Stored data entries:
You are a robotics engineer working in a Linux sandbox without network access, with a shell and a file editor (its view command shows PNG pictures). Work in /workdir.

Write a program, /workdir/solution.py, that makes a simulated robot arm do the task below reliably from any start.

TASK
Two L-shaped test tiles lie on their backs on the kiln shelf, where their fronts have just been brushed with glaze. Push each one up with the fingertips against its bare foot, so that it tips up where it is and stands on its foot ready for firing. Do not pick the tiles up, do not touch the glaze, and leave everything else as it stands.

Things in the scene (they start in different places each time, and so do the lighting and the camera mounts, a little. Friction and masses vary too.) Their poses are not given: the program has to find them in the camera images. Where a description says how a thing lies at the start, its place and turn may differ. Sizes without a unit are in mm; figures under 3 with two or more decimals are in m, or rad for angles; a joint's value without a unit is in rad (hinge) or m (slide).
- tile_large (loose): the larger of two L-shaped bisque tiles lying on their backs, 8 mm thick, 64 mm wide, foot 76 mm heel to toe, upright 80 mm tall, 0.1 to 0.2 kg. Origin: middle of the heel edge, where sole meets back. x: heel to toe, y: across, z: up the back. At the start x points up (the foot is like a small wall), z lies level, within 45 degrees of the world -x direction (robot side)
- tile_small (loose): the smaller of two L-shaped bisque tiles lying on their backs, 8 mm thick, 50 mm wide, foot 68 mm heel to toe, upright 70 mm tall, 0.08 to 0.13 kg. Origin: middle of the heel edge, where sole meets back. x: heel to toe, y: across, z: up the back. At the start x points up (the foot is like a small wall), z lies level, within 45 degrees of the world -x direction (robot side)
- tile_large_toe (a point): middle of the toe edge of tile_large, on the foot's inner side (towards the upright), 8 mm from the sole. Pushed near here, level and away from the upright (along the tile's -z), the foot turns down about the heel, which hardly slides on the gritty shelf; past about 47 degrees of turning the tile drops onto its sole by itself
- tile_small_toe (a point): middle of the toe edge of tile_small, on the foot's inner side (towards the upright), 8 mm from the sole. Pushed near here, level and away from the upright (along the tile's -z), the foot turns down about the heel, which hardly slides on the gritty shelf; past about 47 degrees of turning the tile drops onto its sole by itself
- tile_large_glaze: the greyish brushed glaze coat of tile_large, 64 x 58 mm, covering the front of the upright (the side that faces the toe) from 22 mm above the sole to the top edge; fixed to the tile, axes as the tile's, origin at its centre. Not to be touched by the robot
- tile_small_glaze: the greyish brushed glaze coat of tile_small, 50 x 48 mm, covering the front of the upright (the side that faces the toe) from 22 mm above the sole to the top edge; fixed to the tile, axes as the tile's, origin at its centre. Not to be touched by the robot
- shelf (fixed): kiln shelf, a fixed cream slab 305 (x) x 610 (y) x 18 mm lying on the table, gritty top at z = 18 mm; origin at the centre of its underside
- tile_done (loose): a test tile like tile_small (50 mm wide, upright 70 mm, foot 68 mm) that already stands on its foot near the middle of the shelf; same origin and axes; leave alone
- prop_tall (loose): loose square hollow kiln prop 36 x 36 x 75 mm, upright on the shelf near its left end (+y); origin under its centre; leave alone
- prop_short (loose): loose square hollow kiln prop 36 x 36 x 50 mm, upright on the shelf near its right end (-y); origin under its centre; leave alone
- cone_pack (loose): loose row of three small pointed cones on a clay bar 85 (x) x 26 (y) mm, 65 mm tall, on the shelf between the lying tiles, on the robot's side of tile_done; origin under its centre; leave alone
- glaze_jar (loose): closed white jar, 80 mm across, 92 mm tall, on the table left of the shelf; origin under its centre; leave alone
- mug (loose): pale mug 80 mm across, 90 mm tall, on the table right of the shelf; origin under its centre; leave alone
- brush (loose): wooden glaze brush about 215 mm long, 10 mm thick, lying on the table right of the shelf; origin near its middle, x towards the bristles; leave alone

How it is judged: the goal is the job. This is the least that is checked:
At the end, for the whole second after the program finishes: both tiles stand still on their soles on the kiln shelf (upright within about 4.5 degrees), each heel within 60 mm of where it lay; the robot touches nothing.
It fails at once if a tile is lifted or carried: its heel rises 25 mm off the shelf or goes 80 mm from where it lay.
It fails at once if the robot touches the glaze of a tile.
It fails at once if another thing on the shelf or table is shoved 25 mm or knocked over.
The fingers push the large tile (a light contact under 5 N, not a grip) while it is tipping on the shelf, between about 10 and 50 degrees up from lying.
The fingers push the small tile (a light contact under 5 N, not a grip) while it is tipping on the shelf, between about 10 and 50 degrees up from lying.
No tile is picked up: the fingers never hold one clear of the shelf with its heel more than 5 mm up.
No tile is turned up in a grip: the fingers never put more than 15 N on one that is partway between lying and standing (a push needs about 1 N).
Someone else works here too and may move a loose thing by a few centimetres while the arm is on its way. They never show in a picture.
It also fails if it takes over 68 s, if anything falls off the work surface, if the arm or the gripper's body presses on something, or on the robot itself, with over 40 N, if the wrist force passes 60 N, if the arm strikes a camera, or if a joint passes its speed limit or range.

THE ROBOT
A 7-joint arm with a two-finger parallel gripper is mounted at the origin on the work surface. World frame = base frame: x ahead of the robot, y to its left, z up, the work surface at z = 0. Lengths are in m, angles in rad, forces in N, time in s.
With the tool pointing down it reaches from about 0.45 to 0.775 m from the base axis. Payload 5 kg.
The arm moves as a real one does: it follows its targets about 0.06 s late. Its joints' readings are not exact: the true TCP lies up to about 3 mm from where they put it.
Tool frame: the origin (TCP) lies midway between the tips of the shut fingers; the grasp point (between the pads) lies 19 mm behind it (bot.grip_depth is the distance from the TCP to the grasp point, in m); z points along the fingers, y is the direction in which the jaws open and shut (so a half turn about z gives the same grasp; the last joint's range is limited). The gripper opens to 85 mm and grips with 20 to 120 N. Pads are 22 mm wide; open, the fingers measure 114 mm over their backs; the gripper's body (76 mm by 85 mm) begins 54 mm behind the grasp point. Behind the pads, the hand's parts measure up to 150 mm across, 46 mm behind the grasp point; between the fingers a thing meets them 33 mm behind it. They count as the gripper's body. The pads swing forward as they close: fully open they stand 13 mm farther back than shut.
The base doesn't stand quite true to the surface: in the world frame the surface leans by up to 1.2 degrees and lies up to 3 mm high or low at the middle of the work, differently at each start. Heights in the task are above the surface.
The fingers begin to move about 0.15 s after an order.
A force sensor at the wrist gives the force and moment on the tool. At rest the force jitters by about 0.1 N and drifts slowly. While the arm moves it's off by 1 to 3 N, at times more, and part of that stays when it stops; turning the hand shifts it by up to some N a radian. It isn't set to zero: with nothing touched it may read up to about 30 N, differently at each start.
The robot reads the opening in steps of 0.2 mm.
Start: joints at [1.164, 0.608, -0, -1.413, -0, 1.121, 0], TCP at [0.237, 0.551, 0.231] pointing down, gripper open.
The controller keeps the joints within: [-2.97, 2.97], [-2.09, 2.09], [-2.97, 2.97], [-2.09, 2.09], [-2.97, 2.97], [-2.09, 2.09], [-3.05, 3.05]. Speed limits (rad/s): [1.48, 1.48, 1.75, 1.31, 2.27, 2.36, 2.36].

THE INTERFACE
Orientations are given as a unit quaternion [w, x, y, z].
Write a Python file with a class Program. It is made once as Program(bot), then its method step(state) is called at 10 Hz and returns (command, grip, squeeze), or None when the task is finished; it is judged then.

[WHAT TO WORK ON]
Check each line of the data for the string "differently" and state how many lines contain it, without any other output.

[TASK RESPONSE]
2